Collimation of the relativistic jet in the quasar 3C 273

The collimation of relativistic jets launched from the vicinity of supermassive black holes (SMBHs) at the centers of active galactic nuclei (AGN) is one of the key questions to understand the nature of AGN jets. However, little is known about the detailed jet structure for AGN like quasars since very high angular resolutions are required to resolve these objects. We present very long baseline interferometry (VLBI) observations of the archetypical quasar 3C 273 at 86 GHz, performed with the Global Millimeter VLBI Array, for the first time including the Atacama Large Millimeter/submillimeter Array.
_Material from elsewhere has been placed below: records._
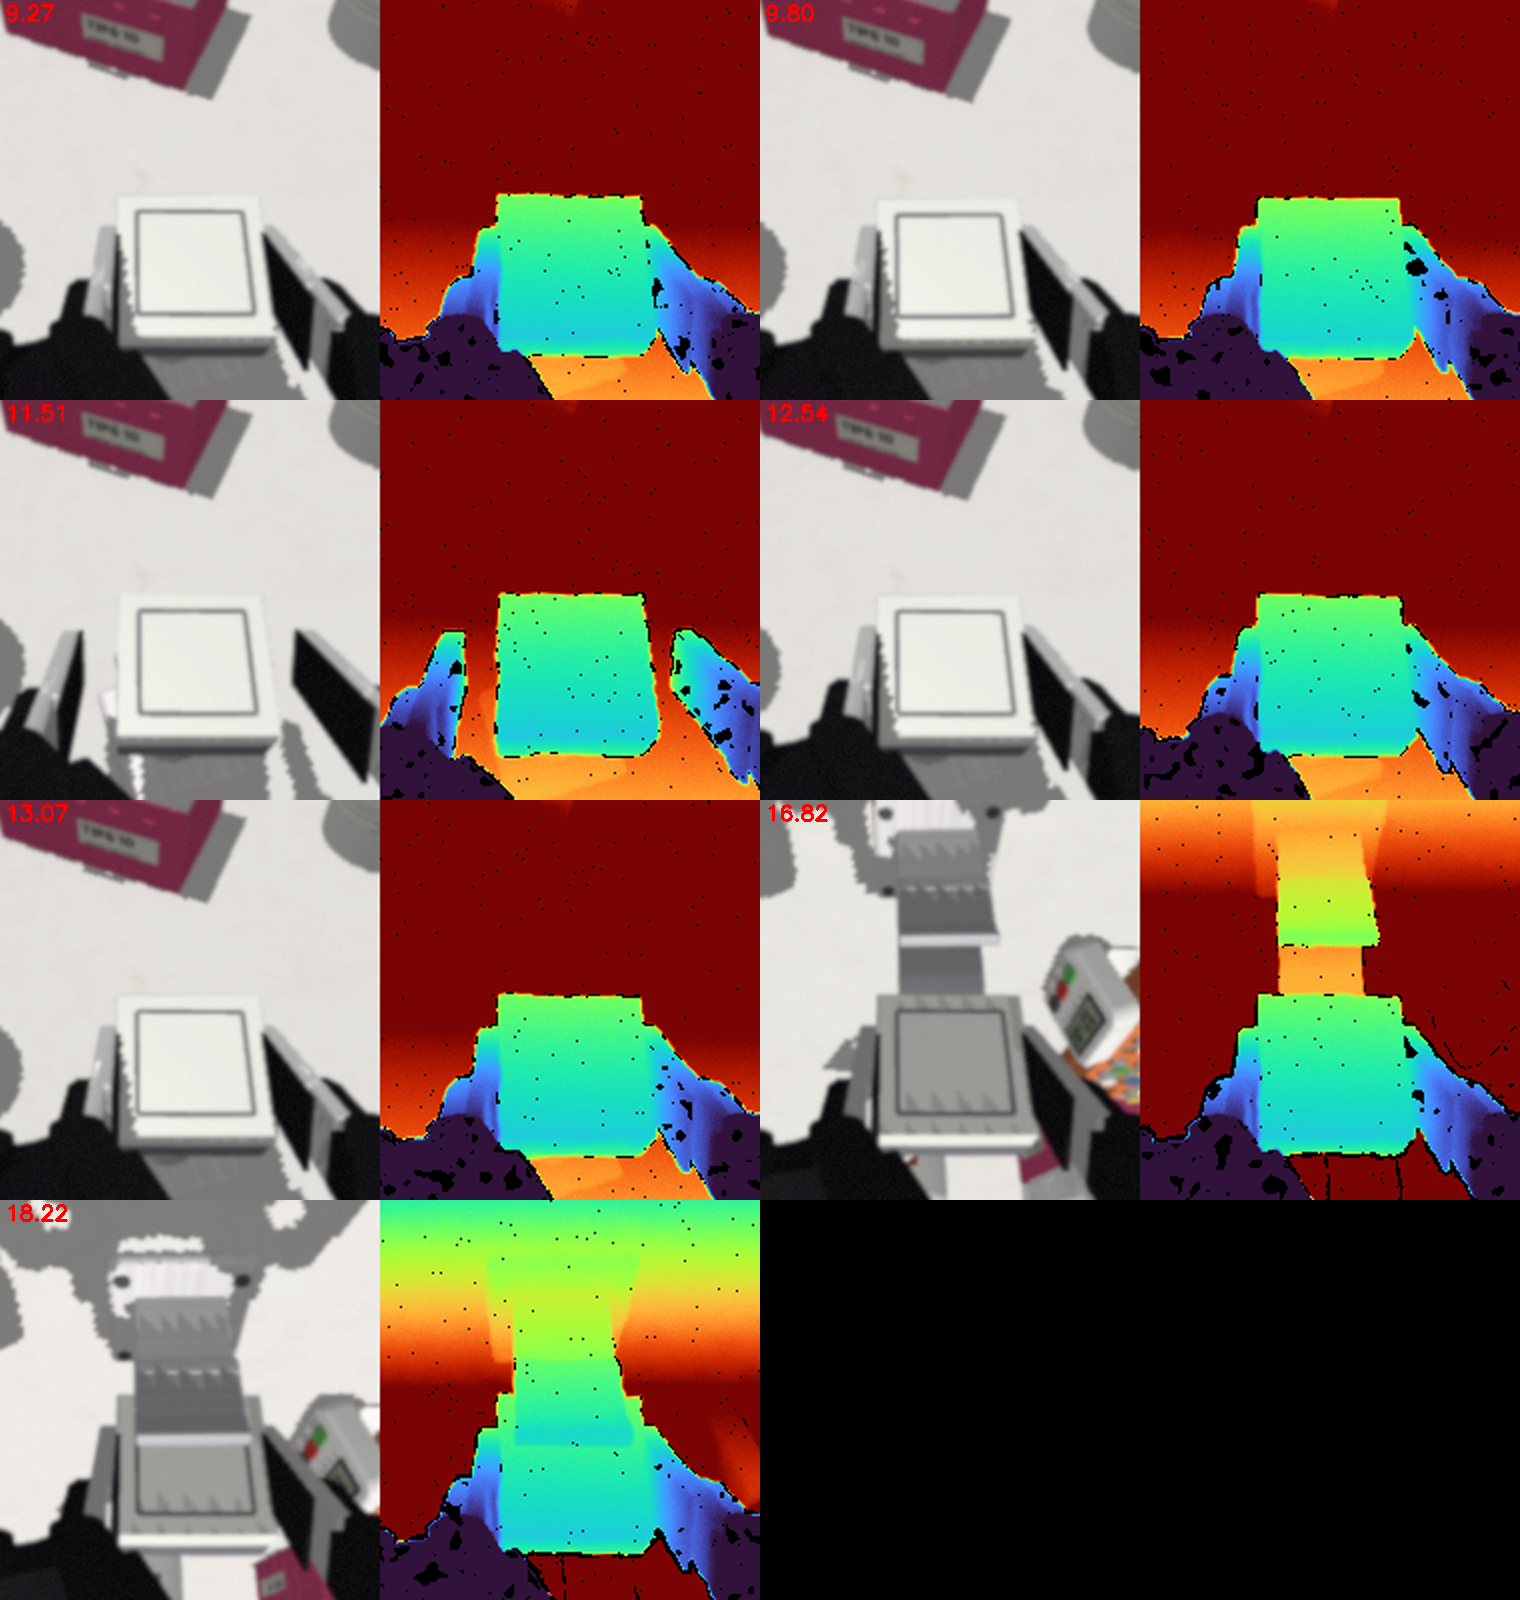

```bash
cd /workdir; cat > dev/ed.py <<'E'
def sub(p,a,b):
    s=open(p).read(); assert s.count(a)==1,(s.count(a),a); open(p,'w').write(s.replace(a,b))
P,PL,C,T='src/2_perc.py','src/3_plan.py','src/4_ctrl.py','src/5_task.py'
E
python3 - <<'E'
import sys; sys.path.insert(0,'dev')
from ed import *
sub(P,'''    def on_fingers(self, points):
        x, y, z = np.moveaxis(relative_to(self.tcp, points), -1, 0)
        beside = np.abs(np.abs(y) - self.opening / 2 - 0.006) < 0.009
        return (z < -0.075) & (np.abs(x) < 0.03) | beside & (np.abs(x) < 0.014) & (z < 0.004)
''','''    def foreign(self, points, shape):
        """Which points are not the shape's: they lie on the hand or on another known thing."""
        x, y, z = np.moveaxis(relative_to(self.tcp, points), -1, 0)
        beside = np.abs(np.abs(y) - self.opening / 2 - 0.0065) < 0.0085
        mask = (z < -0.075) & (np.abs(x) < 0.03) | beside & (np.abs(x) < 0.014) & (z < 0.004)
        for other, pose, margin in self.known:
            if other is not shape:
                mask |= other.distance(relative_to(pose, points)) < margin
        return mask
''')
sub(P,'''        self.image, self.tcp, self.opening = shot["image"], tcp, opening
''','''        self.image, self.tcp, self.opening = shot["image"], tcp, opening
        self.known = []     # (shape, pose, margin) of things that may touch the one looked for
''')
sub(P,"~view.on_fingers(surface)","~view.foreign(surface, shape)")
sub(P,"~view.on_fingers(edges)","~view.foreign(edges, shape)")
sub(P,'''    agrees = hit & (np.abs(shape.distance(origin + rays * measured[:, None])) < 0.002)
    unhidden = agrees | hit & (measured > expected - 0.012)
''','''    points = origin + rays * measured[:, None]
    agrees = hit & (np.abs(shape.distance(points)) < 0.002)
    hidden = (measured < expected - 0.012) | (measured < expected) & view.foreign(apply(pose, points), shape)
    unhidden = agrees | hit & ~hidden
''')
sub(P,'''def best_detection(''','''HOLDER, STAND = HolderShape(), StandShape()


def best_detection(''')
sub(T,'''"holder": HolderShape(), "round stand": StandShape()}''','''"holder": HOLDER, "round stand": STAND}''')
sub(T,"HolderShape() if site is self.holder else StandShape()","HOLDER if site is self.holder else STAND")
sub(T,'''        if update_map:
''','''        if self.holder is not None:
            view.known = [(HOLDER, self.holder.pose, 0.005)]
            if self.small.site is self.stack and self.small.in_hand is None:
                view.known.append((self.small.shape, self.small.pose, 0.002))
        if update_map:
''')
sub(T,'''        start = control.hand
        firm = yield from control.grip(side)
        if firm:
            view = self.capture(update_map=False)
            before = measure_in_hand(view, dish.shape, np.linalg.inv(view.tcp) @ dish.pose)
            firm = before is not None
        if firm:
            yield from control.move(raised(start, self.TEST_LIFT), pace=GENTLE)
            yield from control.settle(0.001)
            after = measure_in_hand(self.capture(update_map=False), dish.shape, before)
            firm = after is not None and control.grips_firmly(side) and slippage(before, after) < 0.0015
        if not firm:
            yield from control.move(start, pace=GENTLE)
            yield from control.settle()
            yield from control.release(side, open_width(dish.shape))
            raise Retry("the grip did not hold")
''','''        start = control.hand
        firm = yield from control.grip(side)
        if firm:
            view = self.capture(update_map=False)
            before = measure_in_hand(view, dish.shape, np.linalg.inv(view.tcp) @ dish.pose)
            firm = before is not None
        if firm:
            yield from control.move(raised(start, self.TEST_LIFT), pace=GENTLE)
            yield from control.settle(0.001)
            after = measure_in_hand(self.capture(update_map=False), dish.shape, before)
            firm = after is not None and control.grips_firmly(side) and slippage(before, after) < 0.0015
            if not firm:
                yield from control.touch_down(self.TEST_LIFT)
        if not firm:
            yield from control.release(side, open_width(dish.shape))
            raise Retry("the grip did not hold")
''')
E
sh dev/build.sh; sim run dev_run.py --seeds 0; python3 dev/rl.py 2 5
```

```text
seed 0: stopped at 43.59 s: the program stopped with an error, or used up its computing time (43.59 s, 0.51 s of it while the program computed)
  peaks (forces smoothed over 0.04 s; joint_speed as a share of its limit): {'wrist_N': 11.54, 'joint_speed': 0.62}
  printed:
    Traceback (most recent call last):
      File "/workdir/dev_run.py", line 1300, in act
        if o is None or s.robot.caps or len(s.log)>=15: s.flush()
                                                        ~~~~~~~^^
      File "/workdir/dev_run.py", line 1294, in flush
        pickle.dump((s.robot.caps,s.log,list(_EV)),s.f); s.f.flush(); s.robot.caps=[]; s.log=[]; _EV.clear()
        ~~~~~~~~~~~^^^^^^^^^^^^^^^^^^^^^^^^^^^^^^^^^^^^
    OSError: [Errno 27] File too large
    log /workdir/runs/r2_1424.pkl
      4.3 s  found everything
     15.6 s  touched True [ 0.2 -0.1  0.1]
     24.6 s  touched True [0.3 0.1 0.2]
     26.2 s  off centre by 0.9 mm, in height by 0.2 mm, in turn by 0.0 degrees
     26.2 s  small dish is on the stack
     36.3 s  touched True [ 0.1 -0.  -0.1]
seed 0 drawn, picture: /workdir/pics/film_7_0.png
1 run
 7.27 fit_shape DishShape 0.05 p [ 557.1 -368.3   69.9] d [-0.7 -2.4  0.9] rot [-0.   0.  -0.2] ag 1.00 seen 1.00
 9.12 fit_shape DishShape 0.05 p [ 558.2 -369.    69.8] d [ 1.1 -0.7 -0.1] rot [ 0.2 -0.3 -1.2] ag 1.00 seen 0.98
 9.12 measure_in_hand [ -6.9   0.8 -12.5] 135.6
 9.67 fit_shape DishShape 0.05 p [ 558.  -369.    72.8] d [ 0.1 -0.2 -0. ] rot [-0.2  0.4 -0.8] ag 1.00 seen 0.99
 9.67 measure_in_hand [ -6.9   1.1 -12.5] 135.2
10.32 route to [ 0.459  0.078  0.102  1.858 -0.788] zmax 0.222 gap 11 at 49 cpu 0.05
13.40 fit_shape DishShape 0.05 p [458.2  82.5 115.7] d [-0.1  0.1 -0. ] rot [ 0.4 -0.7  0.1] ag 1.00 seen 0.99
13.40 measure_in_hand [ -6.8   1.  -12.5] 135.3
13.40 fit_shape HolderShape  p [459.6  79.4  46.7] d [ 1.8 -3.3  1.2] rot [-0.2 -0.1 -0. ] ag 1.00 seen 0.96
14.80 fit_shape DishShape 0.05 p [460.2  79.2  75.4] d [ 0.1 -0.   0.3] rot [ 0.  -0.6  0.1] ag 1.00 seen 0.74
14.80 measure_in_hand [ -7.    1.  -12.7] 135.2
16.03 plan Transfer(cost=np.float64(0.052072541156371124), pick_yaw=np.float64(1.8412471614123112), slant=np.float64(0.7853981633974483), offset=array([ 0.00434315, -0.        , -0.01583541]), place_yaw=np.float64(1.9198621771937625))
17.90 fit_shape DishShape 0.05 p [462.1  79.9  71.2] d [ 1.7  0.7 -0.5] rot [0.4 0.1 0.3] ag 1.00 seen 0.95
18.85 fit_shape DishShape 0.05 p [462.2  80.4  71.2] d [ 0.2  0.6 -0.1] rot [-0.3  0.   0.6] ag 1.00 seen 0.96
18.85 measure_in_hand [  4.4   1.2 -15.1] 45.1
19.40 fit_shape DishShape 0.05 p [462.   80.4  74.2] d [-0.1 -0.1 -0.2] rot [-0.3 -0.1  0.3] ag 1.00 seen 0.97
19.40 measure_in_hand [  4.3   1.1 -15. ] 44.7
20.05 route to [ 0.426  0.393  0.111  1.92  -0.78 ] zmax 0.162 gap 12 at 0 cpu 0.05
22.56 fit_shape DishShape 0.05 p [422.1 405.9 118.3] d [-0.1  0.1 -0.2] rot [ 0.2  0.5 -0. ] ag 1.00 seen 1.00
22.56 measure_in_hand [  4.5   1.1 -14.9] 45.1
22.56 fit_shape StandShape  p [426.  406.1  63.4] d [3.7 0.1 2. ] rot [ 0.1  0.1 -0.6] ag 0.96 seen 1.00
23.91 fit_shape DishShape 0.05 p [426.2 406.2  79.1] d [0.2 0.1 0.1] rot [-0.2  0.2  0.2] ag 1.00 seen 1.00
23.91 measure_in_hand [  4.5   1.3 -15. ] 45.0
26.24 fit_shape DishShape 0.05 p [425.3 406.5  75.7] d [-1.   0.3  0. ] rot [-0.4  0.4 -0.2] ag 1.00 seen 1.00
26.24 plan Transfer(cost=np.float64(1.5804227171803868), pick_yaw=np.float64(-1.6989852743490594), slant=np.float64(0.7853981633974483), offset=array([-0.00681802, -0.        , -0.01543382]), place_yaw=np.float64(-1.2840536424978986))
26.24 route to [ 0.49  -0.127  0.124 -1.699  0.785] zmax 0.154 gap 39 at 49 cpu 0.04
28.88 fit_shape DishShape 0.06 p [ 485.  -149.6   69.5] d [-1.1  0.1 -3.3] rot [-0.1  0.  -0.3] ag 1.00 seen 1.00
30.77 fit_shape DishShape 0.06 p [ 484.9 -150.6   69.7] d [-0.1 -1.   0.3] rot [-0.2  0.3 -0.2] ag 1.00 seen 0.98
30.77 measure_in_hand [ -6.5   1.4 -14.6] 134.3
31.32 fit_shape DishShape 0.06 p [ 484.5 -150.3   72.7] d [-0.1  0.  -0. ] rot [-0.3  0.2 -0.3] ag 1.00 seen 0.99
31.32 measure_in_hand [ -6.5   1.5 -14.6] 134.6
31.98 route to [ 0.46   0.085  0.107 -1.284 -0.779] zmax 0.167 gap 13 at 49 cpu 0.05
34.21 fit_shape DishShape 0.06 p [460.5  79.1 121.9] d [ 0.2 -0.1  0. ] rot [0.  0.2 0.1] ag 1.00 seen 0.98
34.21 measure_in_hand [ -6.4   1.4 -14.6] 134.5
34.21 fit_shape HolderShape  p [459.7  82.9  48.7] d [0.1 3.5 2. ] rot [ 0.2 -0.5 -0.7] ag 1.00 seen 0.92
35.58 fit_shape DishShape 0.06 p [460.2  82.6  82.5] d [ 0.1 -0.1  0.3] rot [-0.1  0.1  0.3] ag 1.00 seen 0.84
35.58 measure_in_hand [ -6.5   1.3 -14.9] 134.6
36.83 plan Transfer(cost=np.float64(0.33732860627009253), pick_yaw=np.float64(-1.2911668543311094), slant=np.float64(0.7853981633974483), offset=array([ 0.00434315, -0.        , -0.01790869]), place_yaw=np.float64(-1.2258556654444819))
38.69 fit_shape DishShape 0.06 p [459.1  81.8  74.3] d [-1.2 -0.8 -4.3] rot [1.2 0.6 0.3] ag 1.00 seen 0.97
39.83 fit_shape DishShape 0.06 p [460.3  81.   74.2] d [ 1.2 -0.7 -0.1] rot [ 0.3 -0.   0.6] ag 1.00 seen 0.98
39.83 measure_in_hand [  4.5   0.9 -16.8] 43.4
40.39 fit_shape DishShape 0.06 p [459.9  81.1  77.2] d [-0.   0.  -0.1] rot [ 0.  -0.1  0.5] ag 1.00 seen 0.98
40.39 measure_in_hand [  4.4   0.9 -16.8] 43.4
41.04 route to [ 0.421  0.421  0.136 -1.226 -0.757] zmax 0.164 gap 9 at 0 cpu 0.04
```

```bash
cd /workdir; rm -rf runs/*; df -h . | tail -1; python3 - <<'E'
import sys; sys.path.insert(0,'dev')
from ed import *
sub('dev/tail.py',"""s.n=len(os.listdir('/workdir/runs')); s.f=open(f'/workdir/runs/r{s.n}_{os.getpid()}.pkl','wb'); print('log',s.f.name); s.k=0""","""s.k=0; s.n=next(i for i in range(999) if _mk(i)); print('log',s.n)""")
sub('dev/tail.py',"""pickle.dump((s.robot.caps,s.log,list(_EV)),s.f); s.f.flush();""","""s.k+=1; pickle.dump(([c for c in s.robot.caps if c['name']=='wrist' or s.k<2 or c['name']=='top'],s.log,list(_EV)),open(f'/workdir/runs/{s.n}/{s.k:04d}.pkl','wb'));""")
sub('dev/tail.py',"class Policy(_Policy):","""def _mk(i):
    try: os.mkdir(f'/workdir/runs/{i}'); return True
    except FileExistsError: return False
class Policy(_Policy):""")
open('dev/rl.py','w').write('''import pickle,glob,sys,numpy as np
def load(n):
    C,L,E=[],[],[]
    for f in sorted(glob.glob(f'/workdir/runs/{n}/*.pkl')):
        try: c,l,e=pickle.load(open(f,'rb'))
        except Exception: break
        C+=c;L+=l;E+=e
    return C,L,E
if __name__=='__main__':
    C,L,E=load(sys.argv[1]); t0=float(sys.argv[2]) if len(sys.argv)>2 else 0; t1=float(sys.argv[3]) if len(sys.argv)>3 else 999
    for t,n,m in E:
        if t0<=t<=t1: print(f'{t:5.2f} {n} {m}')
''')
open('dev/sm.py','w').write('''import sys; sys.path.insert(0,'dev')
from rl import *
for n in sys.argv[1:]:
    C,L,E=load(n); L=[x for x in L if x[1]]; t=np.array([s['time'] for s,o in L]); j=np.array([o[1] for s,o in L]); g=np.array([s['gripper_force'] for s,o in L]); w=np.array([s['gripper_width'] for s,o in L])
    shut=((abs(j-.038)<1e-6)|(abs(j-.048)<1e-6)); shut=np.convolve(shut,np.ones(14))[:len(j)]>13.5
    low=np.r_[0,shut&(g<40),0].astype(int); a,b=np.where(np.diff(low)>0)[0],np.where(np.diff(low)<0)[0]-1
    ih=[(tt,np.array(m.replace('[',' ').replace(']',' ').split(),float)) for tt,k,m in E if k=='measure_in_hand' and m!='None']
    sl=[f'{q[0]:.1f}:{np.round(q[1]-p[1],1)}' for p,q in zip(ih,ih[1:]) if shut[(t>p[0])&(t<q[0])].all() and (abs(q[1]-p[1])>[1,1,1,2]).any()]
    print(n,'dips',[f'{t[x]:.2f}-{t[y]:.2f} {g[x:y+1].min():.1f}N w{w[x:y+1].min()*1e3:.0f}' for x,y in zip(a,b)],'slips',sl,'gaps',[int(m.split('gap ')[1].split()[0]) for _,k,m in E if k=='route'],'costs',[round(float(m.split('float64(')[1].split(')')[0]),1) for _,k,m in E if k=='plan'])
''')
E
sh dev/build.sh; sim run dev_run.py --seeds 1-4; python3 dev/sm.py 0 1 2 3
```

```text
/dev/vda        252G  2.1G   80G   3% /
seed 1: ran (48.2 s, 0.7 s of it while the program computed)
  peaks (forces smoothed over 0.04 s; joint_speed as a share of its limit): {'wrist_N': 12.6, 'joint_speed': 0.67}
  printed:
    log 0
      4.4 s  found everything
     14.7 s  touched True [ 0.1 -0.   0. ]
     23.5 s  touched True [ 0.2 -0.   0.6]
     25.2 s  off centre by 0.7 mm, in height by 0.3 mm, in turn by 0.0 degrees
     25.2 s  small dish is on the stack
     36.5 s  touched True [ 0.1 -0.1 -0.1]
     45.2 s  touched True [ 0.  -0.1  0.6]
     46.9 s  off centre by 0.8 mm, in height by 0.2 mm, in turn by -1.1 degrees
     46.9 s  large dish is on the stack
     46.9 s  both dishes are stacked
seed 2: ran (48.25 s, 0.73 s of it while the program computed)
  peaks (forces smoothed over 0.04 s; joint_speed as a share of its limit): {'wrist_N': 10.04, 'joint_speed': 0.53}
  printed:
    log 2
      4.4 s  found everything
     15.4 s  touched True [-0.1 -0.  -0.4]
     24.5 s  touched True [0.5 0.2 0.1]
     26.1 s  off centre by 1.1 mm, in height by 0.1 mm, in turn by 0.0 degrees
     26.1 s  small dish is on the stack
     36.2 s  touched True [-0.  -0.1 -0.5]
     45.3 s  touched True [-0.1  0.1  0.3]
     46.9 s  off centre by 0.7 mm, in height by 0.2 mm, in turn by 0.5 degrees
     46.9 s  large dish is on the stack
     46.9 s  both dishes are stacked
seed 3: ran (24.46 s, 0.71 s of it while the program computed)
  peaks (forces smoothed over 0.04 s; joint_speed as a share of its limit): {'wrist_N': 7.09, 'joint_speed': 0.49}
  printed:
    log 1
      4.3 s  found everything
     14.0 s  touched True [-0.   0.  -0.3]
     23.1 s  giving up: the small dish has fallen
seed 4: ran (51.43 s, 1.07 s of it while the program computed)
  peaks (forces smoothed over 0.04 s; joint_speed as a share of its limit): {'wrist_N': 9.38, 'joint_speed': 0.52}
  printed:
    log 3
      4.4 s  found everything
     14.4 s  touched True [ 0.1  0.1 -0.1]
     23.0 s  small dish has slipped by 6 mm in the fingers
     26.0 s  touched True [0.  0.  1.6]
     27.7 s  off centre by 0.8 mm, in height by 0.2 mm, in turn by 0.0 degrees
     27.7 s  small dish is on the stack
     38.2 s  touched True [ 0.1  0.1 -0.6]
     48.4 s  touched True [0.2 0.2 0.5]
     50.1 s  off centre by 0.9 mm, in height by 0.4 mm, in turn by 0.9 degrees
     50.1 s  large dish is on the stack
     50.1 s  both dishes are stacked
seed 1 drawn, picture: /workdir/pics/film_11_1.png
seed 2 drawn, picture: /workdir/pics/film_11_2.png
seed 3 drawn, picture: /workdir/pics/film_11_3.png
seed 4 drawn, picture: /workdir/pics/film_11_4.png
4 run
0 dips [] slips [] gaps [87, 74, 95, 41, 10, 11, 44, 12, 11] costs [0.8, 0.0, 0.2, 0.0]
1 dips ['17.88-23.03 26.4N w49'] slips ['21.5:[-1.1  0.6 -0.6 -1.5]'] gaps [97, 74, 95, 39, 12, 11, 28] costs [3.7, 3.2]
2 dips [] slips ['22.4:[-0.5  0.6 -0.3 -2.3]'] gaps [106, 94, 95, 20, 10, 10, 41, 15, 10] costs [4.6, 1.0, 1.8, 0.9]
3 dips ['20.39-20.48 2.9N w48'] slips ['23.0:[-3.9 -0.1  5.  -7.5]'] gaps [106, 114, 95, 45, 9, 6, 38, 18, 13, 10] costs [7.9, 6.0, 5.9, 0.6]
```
Our observations achieve a high angular resolution down to $\sim$60 ${\rm \mu}$as, resolving the innermost part of the jet ever on scales of $\sim 10^5$ Schwarzschild radii. Our observations, including close-in-time High Sensitivity Array observations of 3C 273 at 15, 22, and 43 GHz, suggest that the inner jet collimates parabolically, while the outer jet expands conically, similar to jets from other nearby low luminosity AGN. We discovered the jet collimation break around $10^{7}$ Schwarzschild radii, providing the first compelling evidence for structural transition in a quasar jet. The location of the collimation break for 3C 273 is farther downstream the sphere of gravitational influence (SGI) from the central SMBH. With the results for other AGN jets, our results show that the end of the collimation zone in AGN jets is governed not only by the SGI of the SMBH but also by the more diverse properties of the central nuclei.